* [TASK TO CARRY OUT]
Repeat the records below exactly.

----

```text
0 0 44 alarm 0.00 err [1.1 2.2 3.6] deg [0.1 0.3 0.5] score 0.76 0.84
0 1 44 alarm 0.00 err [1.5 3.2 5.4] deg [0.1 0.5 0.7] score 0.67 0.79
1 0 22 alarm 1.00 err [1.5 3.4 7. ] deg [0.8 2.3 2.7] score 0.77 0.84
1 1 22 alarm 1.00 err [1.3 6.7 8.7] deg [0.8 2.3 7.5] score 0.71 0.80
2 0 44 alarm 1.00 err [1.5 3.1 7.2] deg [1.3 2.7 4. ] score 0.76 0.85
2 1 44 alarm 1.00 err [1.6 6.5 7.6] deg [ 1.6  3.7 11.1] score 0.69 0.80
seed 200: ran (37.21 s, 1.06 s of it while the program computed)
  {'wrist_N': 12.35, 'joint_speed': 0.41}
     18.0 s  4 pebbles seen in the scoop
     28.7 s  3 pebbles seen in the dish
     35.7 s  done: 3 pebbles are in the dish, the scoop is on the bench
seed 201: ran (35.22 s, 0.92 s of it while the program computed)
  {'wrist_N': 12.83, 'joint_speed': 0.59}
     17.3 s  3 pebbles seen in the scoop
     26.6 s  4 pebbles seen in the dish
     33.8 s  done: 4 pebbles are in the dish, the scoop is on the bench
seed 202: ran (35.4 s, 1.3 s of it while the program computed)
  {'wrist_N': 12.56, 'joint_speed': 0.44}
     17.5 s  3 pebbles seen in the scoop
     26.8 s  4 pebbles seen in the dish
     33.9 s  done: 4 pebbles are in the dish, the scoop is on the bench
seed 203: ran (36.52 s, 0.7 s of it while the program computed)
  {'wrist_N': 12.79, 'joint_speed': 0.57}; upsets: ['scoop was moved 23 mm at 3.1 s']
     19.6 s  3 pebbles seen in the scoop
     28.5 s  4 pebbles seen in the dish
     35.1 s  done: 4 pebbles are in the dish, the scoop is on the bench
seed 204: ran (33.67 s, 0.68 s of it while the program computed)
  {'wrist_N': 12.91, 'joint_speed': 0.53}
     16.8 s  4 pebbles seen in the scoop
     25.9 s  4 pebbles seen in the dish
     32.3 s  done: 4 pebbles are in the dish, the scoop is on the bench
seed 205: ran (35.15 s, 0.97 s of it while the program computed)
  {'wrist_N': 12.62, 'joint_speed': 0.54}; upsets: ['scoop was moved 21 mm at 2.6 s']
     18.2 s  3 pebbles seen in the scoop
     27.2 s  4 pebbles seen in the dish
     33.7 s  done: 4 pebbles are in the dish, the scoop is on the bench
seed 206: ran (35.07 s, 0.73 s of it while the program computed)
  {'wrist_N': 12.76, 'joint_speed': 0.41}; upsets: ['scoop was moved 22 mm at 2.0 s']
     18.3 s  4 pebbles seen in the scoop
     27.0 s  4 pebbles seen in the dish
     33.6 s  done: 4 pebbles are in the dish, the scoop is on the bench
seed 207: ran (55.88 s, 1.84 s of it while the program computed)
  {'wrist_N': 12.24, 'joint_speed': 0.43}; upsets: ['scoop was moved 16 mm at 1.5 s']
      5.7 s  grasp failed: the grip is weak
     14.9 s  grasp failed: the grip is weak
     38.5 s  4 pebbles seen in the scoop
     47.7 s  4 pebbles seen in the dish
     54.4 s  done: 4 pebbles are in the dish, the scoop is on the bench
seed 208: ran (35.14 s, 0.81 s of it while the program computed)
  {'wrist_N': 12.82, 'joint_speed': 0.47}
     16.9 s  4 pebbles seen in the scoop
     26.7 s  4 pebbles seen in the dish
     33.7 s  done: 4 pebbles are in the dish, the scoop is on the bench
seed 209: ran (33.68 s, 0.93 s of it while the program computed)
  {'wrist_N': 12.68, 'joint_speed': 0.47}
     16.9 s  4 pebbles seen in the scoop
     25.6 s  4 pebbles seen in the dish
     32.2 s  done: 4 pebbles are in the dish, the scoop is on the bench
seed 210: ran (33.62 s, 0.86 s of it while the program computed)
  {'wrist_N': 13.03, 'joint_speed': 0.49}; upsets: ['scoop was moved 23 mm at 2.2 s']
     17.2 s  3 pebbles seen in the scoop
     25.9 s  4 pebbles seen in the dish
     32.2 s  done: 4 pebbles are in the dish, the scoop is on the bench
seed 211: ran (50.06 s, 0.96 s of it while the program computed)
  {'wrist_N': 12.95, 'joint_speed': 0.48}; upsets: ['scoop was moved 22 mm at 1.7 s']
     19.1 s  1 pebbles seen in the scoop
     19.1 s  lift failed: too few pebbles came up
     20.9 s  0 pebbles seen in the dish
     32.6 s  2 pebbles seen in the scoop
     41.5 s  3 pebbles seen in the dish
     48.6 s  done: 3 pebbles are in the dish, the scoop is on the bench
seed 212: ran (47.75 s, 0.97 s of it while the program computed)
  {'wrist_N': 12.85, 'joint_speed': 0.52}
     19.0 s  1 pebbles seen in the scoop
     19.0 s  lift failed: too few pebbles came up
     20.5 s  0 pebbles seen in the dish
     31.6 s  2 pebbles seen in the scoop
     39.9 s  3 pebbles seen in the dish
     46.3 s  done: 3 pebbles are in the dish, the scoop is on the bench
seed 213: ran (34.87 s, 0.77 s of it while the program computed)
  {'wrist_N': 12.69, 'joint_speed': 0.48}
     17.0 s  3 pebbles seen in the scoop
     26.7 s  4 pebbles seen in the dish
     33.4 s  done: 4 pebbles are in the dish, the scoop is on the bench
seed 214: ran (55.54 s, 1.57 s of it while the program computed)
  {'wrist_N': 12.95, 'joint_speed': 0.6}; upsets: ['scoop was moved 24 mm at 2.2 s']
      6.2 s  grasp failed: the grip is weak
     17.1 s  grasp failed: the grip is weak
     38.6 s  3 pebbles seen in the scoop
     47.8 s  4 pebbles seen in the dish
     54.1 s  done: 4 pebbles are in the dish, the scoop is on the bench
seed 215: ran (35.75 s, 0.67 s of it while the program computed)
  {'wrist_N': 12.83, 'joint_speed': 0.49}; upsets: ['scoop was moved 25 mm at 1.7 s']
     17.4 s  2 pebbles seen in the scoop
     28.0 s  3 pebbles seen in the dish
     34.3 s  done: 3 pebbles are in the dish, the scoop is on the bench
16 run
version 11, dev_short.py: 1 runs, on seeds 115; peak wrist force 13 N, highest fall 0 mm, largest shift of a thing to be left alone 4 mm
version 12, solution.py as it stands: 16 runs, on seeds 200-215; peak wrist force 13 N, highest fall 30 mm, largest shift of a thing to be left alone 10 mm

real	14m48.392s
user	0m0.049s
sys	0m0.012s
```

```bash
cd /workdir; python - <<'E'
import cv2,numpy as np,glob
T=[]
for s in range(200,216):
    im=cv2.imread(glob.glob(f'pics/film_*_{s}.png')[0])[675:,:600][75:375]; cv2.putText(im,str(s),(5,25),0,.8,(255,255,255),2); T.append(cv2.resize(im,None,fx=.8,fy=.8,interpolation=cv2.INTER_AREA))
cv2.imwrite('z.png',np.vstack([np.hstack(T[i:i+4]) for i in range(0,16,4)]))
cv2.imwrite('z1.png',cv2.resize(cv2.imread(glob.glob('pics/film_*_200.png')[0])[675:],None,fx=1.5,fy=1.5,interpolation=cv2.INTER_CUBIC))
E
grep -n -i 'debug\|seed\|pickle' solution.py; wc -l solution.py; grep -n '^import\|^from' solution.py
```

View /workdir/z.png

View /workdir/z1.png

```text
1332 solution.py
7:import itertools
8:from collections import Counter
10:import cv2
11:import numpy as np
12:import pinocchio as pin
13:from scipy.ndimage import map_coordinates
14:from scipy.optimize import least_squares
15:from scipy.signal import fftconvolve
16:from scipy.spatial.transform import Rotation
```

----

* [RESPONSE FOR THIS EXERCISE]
```text
0 0 44 alarm 0.00 err [1.1 2.2 3.6] deg [0.1 0.3 0.5] score 0.76 0.84
0 1 44 alarm 0.00 err [1.5 3.2 5.4] deg [0.1 0.5 0.7] score 0.67 0.79
1 0 22 alarm 1.00 err [1.5 3.4 7. ] deg [0.8 2.3 2.7] score 0.77 0.84
1 1 22 alarm 1.00 err [1.3 6.7 8.7] deg [0.8 2.3 7.5] score 0.71 0.80
2 0 44 alarm 1.00 err [1.5 3.1 7.2] deg [1.3 2.7 4. ] score 0.76 0.85
2 1 44 alarm 1.00 err [1.6 6.5 7.6] deg [ 1.6  3.7 11.1] score 0.69 0.80
seed 200: ran (37.21 s, 1.06 s of it while the program computed)
  {'wrist_N': 12.35, 'joint_speed': 0.41}
     18.0 s  4 pebbles seen in the scoop
     28.7 s  3 pebbles seen in the dish
     35.7 s  done: 3 pebbles are in the dish, the scoop is on the bench
seed 201: ran (35.22 s, 0.92 s of it while the program computed)
  {'wrist_N': 12.83, 'joint_speed': 0.59}
     17.3 s  3 pebbles seen in the scoop
     26.6 s  4 pebbles seen in the dish
     33.8 s  done: 4 pebbles are in the dish, the scoop is on the bench
seed 202: ran (35.4 s, 1.3 s of it while the program computed)
  {'wrist_N': 12.56, 'joint_speed': 0.44}
     17.5 s  3 pebbles seen in the scoop
     26.8 s  4 pebbles seen in the dish
     33.9 s  done: 4 pebbles are in the dish, the scoop is on the bench
seed 203: ran (36.52 s, 0.7 s of it while the program computed)
  {'wrist_N': 12.79, 'joint_speed': 0.57}; upsets: ['scoop was moved 23 mm at 3.1 s']
     19.6 s  3 pebbles seen in the scoop
     28.5 s  4 pebbles seen in the dish
     35.1 s  done: 4 pebbles are in the dish, the scoop is on the bench
seed 204: ran (33.67 s, 0.68 s of it while the program computed)
  {'wrist_N': 12.91, 'joint_speed': 0.53}
     16.8 s  4 pebbles seen in the scoop
     25.9 s  4 pebbles seen in the dish
     32.3 s  done: 4 pebbles are in the dish, the scoop is on the bench
seed 205: ran (35.15 s, 0.97 s of it while the program computed)
  {'wrist_N': 12.62, 'joint_speed': 0.54}; upsets: ['scoop was moved 21 mm at 2.6 s']
     18.2 s  3 pebbles seen in the scoop
     27.2 s  4 pebbles seen in the dish
     33.7 s  done: 4 pebbles are in the dish, the scoop is on the bench
seed 206: ran (35.07 s, 0.73 s of it while the program computed)
  {'wrist_N': 12.76, 'joint_speed': 0.41}; upsets: ['scoop was moved 22 mm at 2.0 s']
     18.3 s  4 pebbles seen in the scoop
     27.0 s  4 pebbles seen in the dish
     33.6 s  done: 4 pebbles are in the dish, the scoop is on the bench
seed 207: ran (55.88 s, 1.84 s of it while the program computed)
  {'wrist_N': 12.24, 'joint_speed': 0.43}; upsets: ['scoop was moved 16 mm at 1.5 s']
      5.7 s  grasp failed: the grip is weak
     14.9 s  grasp failed: the grip is weak
     38.5 s  4 pebbles seen in the scoop
     47.7 s  4 pebbles seen in the dish
     54.4 s  done: 4 pebbles are in the dish, the scoop is on the bench
seed 208: ran (35.14 s, 0.81 s of it while the program computed)
  {'wrist_N': 12.82, 'joint_speed': 0.47}
     16.9 s  4 pebbles seen in the scoop
     26.7 s  4 pebbles seen in the dish
     33.7 s  done: 4 pebbles are in the dish, the scoop is on the bench
seed 209: ran (33.68 s, 0.93 s of it while the program computed)
  {'wrist_N': 12.68, 'joint_speed': 0.47}
     16.9 s  4 pebbles seen in the scoop
     25.6 s  4 pebbles seen in the dish
     32.2 s  done: 4 pebbles are in the dish, the scoop is on the bench
seed 210: ran (33.62 s, 0.86 s of it while the program computed)
  {'wrist_N': 13.03, 'joint_speed': 0.49}; upsets: ['scoop was moved 23 mm at 2.2 s']
     17.2 s  3 pebbles seen in the scoop
     25.9 s  4 pebbles seen in the dish
     32.2 s  done: 4 pebbles are in the dish, the scoop is on the bench
seed 211: ran (50.06 s, 0.96 s of it while the program computed)
  {'wrist_N': 12.95, 'joint_speed': 0.48}; upsets: ['scoop was moved 22 mm at 1.7 s']
     19.1 s  1 pebbles seen in the scoop
     19.1 s  lift failed: too few pebbles came up
     20.9 s  0 pebbles seen in the dish
     32.6 s  2 pebbles seen in the scoop
     41.5 s  3 pebbles seen in the dish
     48.6 s  done: 3 pebbles are in the dish, the scoop is on the bench
seed 212: ran (47.75 s, 0.97 s of it while the program computed)
  {'wrist_N': 12.85, 'joint_speed': 0.52}
     19.0 s  1 pebbles seen in the scoop
     19.0 s  lift failed: too few pebbles came up
     20.5 s  0 pebbles seen in the dish
     31.6 s  2 pebbles seen in the scoop
     39.9 s  3 pebbles seen in the dish
     46.3 s  done: 3 pebbles are in the dish, the scoop is on the bench
seed 213: ran (34.87 s, 0.77 s of it while the program computed)
  {'wrist_N': 12.69, 'joint_speed': 0.48}
     17.0 s  3 pebbles seen in the scoop
     26.7 s  4 pebbles seen in the dish
     33.4 s  done: 4 pebbles are in the dish, the scoop is on the bench
seed 214: ran (55.54 s, 1.57 s of it while the program computed)
  {'wrist_N': 12.95, 'joint_speed': 0.6}; upsets: ['scoop was moved 24 mm at 2.2 s']
      6.2 s  grasp failed: the grip is weak
     17.1 s  grasp failed: the grip is weak
     38.6 s  3 pebbles seen in the scoop
     47.8 s  4 pebbles seen in the dish
     54.1 s  done: 4 pebbles are in the dish, the scoop is on the bench
seed 215: ran (35.75 s, 0.67 s of it while the program computed)
  {'wrist_N': 12.83, 'joint_speed': 0.49}; upsets: ['scoop was moved 25 mm at 1.7 s']
     17.4 s  2 pebbles seen in the scoop
     28.0 s  3 pebbles seen in the dish
     34.3 s  done: 3 pebbles are in the dish, the scoop is on the bench
16 run
version 11, dev_short.py: 1 runs, on seeds 115; peak wrist force 13 N, highest fall 0 mm, largest shift of a thing to be left alone 4 mm
version 12, solution.py as it stands: 16 runs, on seeds 200-215; peak wrist force 13 N, highest fall 30 mm, largest shift of a thing to be left alone 10 mm

real	14m48.392s
user	0m0.049s
sys	0m0.012s
```

```bash
cd /workdir; python - <<'E'
import cv2,numpy as np,glob
T=[]
for s in range(200,216):
    im=cv2.imread(glob.glob(f'pics/film_*_{s}.png')[0])[675:,:600][75:375]; cv2.putText(im,str(s),(5,25),0,.8,(255,255,255),2); T.append(cv2.resize(im,None,fx=.8,fy=.8,interpolation=cv2.INTER_AREA))
cv2.imwrite('z.png',np.vstack([np.hstack(T[i:i+4]) for i in range(0,16,4)]))
cv2.imwrite('z1.png',cv2.resize(cv2.imread(glob.glob('pics/film_*_200.png')[0])[675:],None,fx=1.5,fy=1.5,interpolation=cv2.INTER_CUBIC))
E
grep -n -i 'debug\|seed\|pickle' solution.py; wc -l solution.py; grep -n '^import\|^from' solution.py
```

View /workdir/z.png

View /workdir/z1.png

```text
1332 solution.py
7:import itertools
8:from collections import Counter
10:import cv2
11:import numpy as np
12:import pinocchio as pin
13:from scipy.ndimage import map_coordinates
14:from scipy.optimize import least_squares
15:from scipy.signal import fftconvolve
16:from scipy.spatial.transform import Rotation
```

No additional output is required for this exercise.